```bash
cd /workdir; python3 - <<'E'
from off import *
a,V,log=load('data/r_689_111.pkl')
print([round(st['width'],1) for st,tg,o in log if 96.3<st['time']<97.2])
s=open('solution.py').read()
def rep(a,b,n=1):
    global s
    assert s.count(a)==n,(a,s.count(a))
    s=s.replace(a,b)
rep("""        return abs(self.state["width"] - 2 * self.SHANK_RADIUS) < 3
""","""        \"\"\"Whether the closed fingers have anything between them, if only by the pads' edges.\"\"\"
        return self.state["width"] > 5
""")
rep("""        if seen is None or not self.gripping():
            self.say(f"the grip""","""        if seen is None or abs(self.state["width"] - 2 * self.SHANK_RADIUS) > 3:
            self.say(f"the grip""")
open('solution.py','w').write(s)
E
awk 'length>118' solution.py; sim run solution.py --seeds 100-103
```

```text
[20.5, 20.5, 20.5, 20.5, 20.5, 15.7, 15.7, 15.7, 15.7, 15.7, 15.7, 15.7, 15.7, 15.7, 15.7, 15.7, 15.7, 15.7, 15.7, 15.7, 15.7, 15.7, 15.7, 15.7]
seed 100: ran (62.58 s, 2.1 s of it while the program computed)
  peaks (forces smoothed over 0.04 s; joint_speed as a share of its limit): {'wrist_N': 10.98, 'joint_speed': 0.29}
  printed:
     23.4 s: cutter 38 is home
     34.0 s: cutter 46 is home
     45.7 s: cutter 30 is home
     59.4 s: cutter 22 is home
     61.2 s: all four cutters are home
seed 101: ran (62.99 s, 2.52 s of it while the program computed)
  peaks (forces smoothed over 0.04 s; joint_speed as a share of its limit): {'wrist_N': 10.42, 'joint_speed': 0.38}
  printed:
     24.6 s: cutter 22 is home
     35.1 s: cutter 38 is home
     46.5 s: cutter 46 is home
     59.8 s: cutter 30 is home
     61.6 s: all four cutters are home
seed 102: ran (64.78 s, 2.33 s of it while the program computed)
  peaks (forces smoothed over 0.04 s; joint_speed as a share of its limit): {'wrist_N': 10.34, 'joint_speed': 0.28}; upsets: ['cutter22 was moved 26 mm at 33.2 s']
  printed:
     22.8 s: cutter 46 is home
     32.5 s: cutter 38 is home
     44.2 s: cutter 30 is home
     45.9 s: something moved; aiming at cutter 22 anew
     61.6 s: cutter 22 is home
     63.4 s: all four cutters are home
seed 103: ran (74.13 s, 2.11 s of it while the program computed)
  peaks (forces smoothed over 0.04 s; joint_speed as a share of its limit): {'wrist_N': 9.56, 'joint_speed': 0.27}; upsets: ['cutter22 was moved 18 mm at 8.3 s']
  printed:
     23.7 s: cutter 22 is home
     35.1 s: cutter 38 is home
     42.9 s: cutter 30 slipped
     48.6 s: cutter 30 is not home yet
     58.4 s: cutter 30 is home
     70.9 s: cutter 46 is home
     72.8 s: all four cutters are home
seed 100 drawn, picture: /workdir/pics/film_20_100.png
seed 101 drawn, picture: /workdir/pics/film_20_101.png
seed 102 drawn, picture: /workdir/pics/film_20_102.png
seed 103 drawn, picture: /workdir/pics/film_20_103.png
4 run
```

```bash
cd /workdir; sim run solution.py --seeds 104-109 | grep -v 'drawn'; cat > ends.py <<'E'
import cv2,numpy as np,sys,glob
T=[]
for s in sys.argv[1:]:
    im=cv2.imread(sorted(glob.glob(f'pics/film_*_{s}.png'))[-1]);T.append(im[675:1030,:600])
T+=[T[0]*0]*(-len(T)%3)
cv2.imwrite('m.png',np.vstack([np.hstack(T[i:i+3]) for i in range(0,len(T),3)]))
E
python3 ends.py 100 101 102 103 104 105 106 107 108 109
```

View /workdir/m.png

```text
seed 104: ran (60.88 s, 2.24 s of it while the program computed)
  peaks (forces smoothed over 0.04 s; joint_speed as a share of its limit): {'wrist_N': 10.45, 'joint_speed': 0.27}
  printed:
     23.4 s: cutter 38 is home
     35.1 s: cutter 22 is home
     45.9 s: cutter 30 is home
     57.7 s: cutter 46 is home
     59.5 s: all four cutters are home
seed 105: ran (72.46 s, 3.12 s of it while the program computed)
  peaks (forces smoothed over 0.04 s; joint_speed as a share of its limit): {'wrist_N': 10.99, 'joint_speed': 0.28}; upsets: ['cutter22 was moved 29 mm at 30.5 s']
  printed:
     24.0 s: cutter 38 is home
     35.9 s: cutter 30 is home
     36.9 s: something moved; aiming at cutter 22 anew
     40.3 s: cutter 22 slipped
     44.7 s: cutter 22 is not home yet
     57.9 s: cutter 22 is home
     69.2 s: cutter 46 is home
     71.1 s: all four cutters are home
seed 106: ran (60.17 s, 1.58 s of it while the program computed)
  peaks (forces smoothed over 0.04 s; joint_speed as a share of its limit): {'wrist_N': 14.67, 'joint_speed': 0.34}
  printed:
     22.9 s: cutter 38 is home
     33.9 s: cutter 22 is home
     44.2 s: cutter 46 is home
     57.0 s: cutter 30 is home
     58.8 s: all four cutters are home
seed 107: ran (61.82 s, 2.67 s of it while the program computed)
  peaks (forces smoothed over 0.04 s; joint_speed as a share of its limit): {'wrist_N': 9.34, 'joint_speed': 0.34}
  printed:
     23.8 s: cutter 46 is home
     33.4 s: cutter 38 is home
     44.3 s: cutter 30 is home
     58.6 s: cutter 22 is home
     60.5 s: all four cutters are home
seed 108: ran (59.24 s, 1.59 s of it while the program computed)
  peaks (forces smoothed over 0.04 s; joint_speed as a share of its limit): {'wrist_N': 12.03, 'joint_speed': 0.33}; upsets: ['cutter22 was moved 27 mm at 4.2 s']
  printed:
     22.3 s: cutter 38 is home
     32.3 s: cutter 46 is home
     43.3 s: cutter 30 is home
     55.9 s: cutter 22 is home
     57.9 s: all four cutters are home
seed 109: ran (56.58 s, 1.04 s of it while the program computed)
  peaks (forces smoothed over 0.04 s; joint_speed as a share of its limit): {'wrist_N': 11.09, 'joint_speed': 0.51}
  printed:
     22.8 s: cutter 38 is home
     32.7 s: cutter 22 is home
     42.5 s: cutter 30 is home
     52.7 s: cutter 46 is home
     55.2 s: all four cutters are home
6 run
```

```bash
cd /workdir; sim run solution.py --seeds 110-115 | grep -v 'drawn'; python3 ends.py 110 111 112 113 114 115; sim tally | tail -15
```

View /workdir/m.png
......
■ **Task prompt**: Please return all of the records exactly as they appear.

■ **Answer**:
```bash
cd /workdir; python3 - <<'E'
from off import *
a,V,log=load('data/r_689_111.pkl')
print([round(st['width'],1) for st,tg,o in log if 96.3<st['time']<97.2])
s=open('solution.py').read()
def rep(a,b,n=1):
    global s
    assert s.count(a)==n,(a,s.count(a))
    s=s.replace(a,b)
rep("""        return abs(self.state["width"] - 2 * self.SHANK_RADIUS) < 3
""","""        \"\"\"Whether the closed fingers have anything between them, if only by the pads' edges.\"\"\"
        return self.state["width"] > 5
""")
rep("""        if seen is None or not self.gripping():
            self.say(f"the grip""","""        if seen is None or abs(self.state["width"] - 2 * self.SHANK_RADIUS) > 3:
            self.say(f"the grip""")
open('solution.py','w').write(s)
E
awk 'length>118' solution.py; sim run solution.py --seeds 100-103
```

```text
[20.5, 20.5, 20.5, 20.5, 20.5, 15.7, 15.7, 15.7, 15.7, 15.7, 15.7, 15.7, 15.7, 15.7, 15.7, 15.7, 15.7, 15.7, 15.7, 15.7, 15.7, 15.7, 15.7, 15.7]
seed 100: ran (62.58 s, 2.1 s of it while the program computed)
  peaks (forces smoothed over 0.04 s; joint_speed as a share of its limit): {'wrist_N': 10.98, 'joint_speed': 0.29}
  printed:
     23.4 s: cutter 38 is home
     34.0 s: cutter 46 is home
     45.7 s: cutter 30 is home
     59.4 s: cutter 22 is home
     61.2 s: all four cutters are home
seed 101: ran (62.99 s, 2.52 s of it while the program computed)
  peaks (forces smoothed over 0.04 s; joint_speed as a share of its limit): {'wrist_N': 10.42, 'joint_speed': 0.38}
  printed:
     24.6 s: cutter 22 is home
     35.1 s: cutter 38 is home
     46.5 s: cutter 46 is home
     59.8 s: cutter 30 is home
     61.6 s: all four cutters are home
seed 102: ran (64.78 s, 2.33 s of it while the program computed)
  peaks (forces smoothed over 0.04 s; joint_speed as a share of its limit): {'wrist_N': 10.34, 'joint_speed': 0.28}; upsets: ['cutter22 was moved 26 mm at 33.2 s']
  printed:
     22.8 s: cutter 46 is home
     32.5 s: cutter 38 is home
     44.2 s: cutter 30 is home
     45.9 s: something moved; aiming at cutter 22 anew
     61.6 s: cutter 22 is home
     63.4 s: all four cutters are home
seed 103: ran (74.13 s, 2.11 s of it while the program computed)
  peaks (forces smoothed over 0.04 s; joint_speed as a share of its limit): {'wrist_N': 9.56, 'joint_speed': 0.27}; upsets: ['cutter22 was moved 18 mm at 8.3 s']
  printed:
     23.7 s: cutter 22 is home
     35.1 s: cutter 38 is home
     42.9 s: cutter 30 slipped
     48.6 s: cutter 30 is not home yet
     58.4 s: cutter 30 is home
     70.9 s: cutter 46 is home
     72.8 s: all four cutters are home
seed 100 drawn, picture: /workdir/pics/film_20_100.png
seed 101 drawn, picture: /workdir/pics/film_20_101.png
seed 102 drawn, picture: /workdir/pics/film_20_102.png
seed 103 drawn, picture: /workdir/pics/film_20_103.png
4 run
```

```bash
cd /workdir; sim run solution.py --seeds 104-109 | grep -v 'drawn'; cat > ends.py <<'E'
import cv2,numpy as np,sys,glob
T=[]
for s in sys.argv[1:]:
    im=cv2.imread(sorted(glob.glob(f'pics/film_*_{s}.png'))[-1]);T.append(im[675:1030,:600])
T+=[T[0]*0]*(-len(T)%3)
cv2.imwrite('m.png',np.vstack([np.hstack(T[i:i+3]) for i in range(0,len(T),3)]))
E
python3 ends.py 100 101 102 103 104 105 106 107 108 109
```

View /workdir/m.png

```text
seed 104: ran (60.88 s, 2.24 s of it while the program computed)
  peaks (forces smoothed over 0.04 s; joint_speed as a share of its limit): {'wrist_N': 10.45, 'joint_speed': 0.27}
  printed:
     23.4 s: cutter 38 is home
     35.1 s: cutter 22 is home
     45.9 s: cutter 30 is home
     57.7 s: cutter 46 is home
     59.5 s: all four cutters are home
seed 105: ran (72.46 s, 3.12 s of it while the program computed)
  peaks (forces smoothed over 0.04 s; joint_speed as a share of its limit): {'wrist_N': 10.99, 'joint_speed': 0.28}; upsets: ['cutter22 was moved 29 mm at 30.5 s']
  printed:
     24.0 s: cutter 38 is home
     35.9 s: cutter 30 is home
     36.9 s: something moved; aiming at cutter 22 anew
     40.3 s: cutter 22 slipped
     44.7 s: cutter 22 is not home yet
     57.9 s: cutter 22 is home
     69.2 s: cutter 46 is home
     71.1 s: all four cutters are home
seed 106: ran (60.17 s, 1.58 s of it while the program computed)
  peaks (forces smoothed over 0.04 s; joint_speed as a share of its limit): {'wrist_N': 14.67, 'joint_speed': 0.34}
  printed:
     22.9 s: cutter 38 is home
     33.9 s: cutter 22 is home
     44.2 s: cutter 46 is home
     57.0 s: cutter 30 is home
     58.8 s: all four cutters are home
seed 107: ran (61.82 s, 2.67 s of it while the program computed)
  peaks (forces smoothed over 0.04 s; joint_speed as a share of its limit): {'wrist_N': 9.34, 'joint_speed': 0.34}
  printed:
     23.8 s: cutter 46 is home
     33.4 s: cutter 38 is home
     44.3 s: cutter 30 is home
     58.6 s: cutter 22 is home
     60.5 s: all four cutters are home
seed 108: ran (59.24 s, 1.59 s of it while the program computed)
  peaks (forces smoothed over 0.04 s; joint_speed as a share of its limit): {'wrist_N': 12.03, 'joint_speed': 0.33}; upsets: ['cutter22 was moved 27 mm at 4.2 s']
  printed:
     22.3 s: cutter 38 is home
     32.3 s: cutter 46 is home
     43.3 s: cutter 30 is home
     55.9 s: cutter 22 is home
     57.9 s: all four cutters are home
seed 109: ran (56.58 s, 1.04 s of it while the program computed)
  peaks (forces smoothed over 0.04 s; joint_speed as a share of its limit): {'wrist_N': 11.09, 'joint_speed': 0.51}
  printed:
     22.8 s: cutter 38 is home
     32.7 s: cutter 22 is home
     42.5 s: cutter 30 is home
     52.7 s: cutter 46 is home
     55.2 s: all four cutters are home
6 run
```

```bash
cd /workdir; sim run solution.py --seeds 110-115 | grep -v 'drawn'; python3 ends.py 110 111 112 113 114 115; sim tally | tail -15
```

View /workdir/m.png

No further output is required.